As we look back at the market crash of 2008, we find that the financial system had been churning and churning trillions of dollars worth of activity, without really improving life for the majority of the community. This Enron style economy had all sorts of internal activity which created the illusion of wealth, without creating real wealth.

The centralized bureaucracies of government do not fare much better either. For example, when we look at public schools (including charter schools), we find an excessive amount of the resources the public spends on the school being churned up by internal friction within the adminstration while the academic needs of the students often go neglected.

To make the right decisions, we need to be able to discuss the issue at a level that is more fundamental than the petty concern of which centralized authority should have control? Before answering the question of which centralized authority should control our lives, we should discuss the merits of people controlling their lives v. centralized authorities controling their lives.

4 comments:

Anonymous said...

we should also find a way to discuss it without the shock jock overuse of the word socialism

y-intercept said...

This is an odd comment on a post that is essentially saying that all of the negative connotations associated with the term "socialism" belong to a centralized insurance regime.

I assume that you are saying that I am being a shockjock for use Lord Voldemort's name in reference to Lord Voldemort. As a pariah, I do not have the right to use the special word "socialism." The special word can only bee used by college professors behind closed doors.

Personally, I think we should use the terms in our language that are traditionally used for discussing ideas when we discuss ideas.

Whose fault is it that we can't use the words of our language to discuss issues? Is it the shock jocks (who are pretty much a fringe element) or is it a school system that is teaching how to use language for manipulative effect?

BTW, did you know that the term "socialism" was promoted by the left because it had positive connotations? Conversely, the intelligentsia promoted the use of the words "conservative" and "capitalism" because both words had strong negative connotations?

The lexicon was designed to shock people into adopting socialism.

It is absurd. Our country just passed a budget that went beyond the wet dreams of the members of the Fabian society, yet the public at large is forbidden by a cultural stasi from using the term.

Read left wing works from a century ago. They brimmed over with the word "socialism." Lefties never missed a chance to label an opponent conservative when it a universal negative connotation.

Scott Hinrichs said...

When I was a kid and doctor office visits were $2.50, my parents had medical insurance. But it was mostly for big ticket things. It didn't cover office visits or the ordinary broken arm.

Then there was a huge push to cover everything. The argument went that people were driving up costs by failing to get basic care. They didn't go to the doctor to save out-of-pocket expenses. But sometimes that led to people waiting until a problem became serious enough that it was covered by insurance. Expanding insurance to cover ordinary and expected medical costs, we were told, would reduce demand for higher cost services; thereby, reducing overall medical costs.

We can now see that this model failed to deliver the purported benefits. But it did succeed in vastly expanding the socialization of the medical industry.

I think it is instructive to note that the more pervasive the socialized insurance model has become, the more people clamor for yet more coverage.
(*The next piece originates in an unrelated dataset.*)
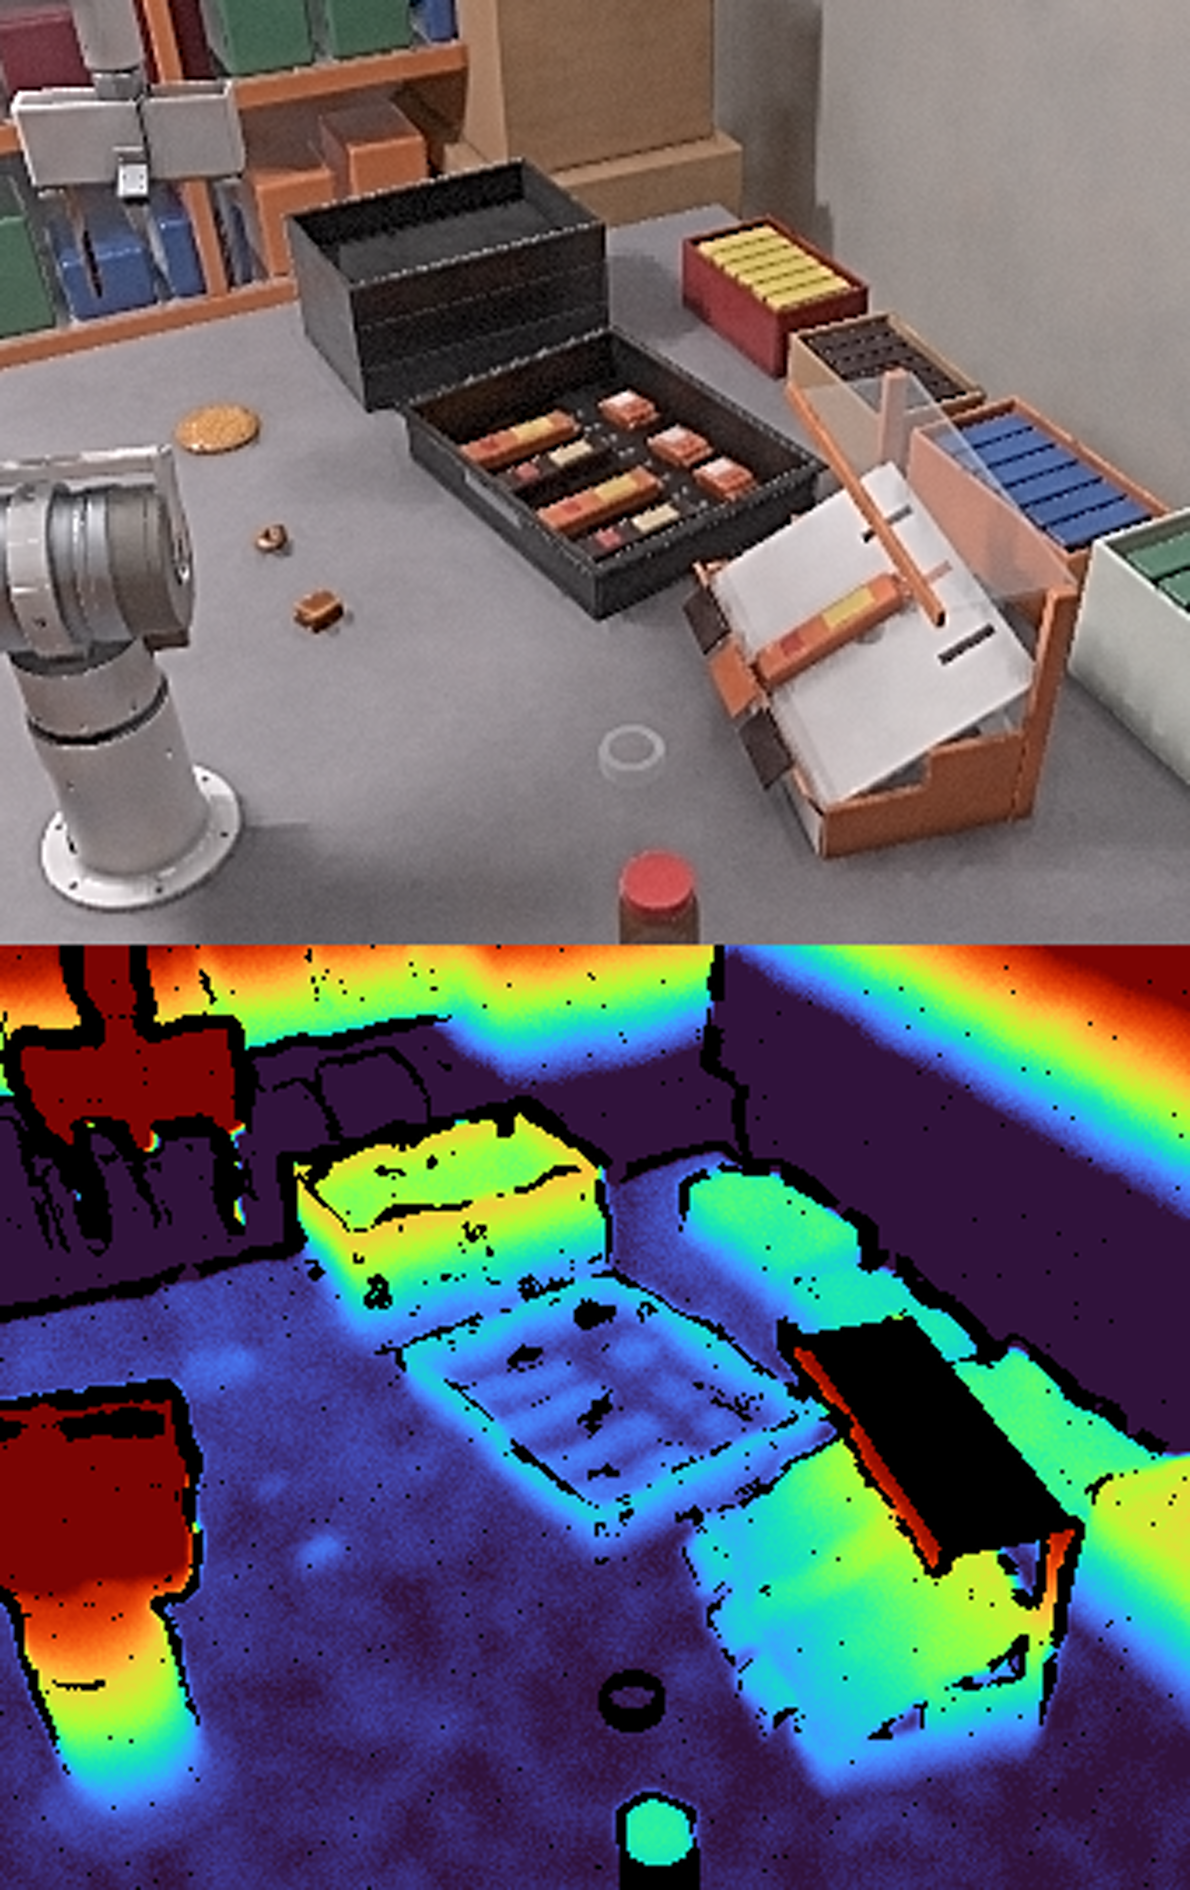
And then we wonder why costs keep going up. I say this is instructive because the principle applies well to all socialized programs, regardless of whether they are government run or not.

The discussion we should be having today is not whether enough people have enough medical coverage, but what kind of relationship should exist between medical consumers and care providers that would produce the most desirable outcomes, and in what kind of system such relationships would thrive.

James Morgan - Puritan Financial Advisor said...

The special word can only bee used by college professors behind closed doors.